“Eleven” by Sandra Cisneros (1991)
What they don’t understand about birthdays and what they never tell you is that when you’re eleven, you’re also ten, and nine, and eight, and seven, and six, and five, and four, and three, and two, and one. And when you wake up on your eleventh birthday you expect to feel eleven, but you don’t. You open your eyes and everything’s just like yesterday, only it’s today. And you don’t feel eleven at all. You feel like you’re still ten. And you are—underneath the year that makes you eleven.
Like some days you might say something stupid, and that’s the part of you that’s still ten. Or maybe some days you might need to sit on your mama’s lap because you’re scared, and that’s the part of you that’s five. And maybe one day when you’re all grown up maybe you will need to cry like if you’re three, and that’s okay. That’s what I tell Mama when she’s sad and needs to cry. Maybe she’s feeling three.
Because the way you grow old is kind of like an onion or like the rings inside a tree trunk or like my little wooden dolls that fit one inside the other, each year inside the next one. That’s how being eleven years old is.
You don’t feel eleven. Not right away.

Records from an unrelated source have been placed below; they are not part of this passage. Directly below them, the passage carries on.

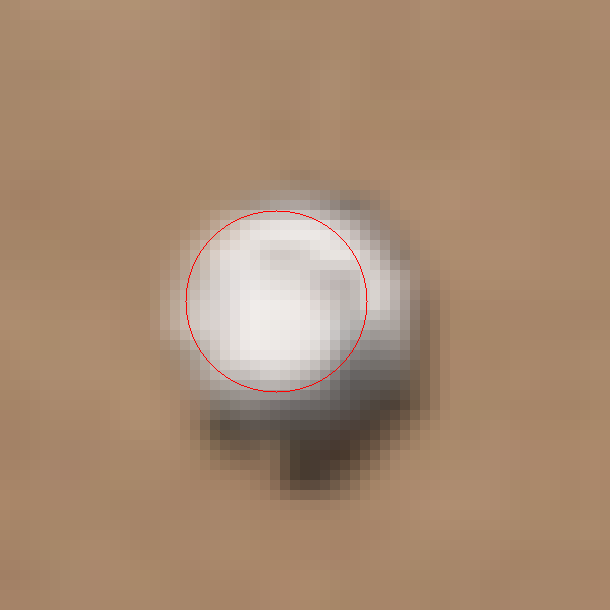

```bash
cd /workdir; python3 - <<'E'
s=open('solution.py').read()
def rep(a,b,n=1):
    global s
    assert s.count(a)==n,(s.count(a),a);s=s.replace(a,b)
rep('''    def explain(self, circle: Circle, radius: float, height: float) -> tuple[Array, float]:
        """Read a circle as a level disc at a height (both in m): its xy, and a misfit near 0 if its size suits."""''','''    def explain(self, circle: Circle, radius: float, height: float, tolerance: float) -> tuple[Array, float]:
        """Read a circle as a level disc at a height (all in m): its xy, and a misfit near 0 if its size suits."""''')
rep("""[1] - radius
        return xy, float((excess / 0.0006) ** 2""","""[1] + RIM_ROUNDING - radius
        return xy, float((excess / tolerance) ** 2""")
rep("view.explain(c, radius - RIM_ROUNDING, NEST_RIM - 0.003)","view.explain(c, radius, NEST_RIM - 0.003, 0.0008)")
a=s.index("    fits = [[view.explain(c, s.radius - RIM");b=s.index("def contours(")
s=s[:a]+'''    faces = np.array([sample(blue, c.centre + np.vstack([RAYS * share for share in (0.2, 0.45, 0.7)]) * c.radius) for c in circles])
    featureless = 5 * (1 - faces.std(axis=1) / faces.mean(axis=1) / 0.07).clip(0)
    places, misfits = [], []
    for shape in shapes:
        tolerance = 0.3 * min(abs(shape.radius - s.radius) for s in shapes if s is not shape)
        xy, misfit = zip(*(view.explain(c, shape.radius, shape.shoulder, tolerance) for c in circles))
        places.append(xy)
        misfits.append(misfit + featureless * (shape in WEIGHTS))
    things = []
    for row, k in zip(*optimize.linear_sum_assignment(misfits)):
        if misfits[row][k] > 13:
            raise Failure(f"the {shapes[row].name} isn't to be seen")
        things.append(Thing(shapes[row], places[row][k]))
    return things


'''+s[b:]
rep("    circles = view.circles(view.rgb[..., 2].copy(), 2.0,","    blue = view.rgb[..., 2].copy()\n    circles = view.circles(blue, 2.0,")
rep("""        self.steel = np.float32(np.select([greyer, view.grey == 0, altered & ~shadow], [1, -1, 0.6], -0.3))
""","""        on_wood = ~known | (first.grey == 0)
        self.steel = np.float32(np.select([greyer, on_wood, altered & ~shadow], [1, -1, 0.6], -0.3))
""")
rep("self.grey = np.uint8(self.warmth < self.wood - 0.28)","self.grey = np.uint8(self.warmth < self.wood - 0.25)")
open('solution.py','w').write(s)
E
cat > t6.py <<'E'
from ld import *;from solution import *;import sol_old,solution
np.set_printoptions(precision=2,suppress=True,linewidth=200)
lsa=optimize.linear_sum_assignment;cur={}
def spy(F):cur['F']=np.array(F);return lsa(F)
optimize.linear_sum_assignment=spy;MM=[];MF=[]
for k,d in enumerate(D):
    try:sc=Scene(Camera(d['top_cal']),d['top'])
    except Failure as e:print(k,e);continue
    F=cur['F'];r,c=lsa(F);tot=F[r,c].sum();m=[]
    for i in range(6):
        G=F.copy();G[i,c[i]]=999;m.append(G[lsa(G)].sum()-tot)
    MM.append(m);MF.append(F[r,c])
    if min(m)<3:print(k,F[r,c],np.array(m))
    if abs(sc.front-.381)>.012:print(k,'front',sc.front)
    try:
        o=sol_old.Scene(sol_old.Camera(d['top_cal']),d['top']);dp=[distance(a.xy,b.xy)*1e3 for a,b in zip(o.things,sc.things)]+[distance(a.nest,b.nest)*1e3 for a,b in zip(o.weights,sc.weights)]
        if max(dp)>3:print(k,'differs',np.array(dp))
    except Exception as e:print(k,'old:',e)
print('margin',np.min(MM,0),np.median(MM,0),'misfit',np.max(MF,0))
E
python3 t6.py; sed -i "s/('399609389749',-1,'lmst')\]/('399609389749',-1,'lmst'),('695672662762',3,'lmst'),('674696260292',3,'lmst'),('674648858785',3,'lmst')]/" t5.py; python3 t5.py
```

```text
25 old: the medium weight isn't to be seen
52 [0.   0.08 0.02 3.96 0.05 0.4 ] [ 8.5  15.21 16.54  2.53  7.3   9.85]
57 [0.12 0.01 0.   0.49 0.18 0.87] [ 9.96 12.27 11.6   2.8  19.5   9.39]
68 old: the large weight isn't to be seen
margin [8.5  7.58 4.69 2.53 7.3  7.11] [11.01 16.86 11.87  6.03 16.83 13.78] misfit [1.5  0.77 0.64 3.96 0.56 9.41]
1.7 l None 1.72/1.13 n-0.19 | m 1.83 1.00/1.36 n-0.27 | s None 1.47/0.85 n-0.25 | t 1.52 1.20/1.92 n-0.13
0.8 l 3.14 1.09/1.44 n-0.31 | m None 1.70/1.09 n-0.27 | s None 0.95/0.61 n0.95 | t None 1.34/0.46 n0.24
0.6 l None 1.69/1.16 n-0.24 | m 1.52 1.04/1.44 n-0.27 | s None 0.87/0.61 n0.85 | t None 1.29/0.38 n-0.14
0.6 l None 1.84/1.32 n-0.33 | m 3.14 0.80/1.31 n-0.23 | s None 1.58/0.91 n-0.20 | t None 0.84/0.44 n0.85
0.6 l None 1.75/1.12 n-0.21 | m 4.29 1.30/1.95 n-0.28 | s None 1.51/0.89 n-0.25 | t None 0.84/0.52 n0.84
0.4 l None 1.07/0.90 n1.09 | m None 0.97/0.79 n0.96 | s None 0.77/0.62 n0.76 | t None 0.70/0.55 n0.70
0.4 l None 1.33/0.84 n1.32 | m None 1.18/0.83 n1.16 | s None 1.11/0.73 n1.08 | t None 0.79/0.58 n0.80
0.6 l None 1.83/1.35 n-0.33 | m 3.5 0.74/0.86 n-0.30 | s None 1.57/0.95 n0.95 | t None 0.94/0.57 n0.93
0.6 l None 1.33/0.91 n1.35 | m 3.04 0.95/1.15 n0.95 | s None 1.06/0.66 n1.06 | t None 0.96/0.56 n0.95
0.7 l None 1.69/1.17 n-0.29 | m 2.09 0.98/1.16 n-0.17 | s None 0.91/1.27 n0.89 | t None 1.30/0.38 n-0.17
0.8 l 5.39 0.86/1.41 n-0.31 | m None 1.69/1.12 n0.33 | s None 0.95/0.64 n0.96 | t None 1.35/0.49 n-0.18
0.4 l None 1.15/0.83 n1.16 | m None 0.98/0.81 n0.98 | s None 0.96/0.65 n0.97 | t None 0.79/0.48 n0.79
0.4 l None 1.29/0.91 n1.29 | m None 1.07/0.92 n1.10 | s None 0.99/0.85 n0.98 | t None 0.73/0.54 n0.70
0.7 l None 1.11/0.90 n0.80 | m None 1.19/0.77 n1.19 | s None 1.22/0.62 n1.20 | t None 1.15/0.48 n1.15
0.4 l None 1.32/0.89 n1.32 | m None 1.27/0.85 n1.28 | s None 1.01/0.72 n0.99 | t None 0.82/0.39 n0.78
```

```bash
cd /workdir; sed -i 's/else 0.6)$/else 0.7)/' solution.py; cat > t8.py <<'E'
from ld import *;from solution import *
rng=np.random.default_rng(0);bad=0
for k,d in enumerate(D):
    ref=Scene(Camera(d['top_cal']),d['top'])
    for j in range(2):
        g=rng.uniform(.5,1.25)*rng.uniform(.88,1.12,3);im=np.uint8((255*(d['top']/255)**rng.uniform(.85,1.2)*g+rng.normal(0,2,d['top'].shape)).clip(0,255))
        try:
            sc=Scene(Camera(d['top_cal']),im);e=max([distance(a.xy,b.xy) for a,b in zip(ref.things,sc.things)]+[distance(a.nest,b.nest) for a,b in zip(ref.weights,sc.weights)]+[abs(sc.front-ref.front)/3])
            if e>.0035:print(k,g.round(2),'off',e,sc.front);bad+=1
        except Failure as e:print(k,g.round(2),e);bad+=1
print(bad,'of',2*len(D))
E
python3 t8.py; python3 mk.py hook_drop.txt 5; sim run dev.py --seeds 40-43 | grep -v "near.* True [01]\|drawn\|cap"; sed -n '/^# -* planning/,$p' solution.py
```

It takes a few days, weeks even, sometimes even months before you say Eleven when they ask you. And you don’t feel smart eleven, not until you’re almost twelve. That’s the way it is.
Only today I wish I didn’t have only eleven years rattling inside me like pennies in a tin Band-Aid box. Today I wish I was one hundred and two instead of eleven because if I was one hundred and two I’d have known what to say when Mrs. Price put the red sweater on my desk. I would’ve known how to tell her it wasn’t mine instead of just sitting there with that look on my face and nothing coming out of my mouth.
“Whose is this?” Mrs. Price says, and she holds the red sweater up in the air for all the class to see. “Whose? It’s been sitting in the coatroom for a month.”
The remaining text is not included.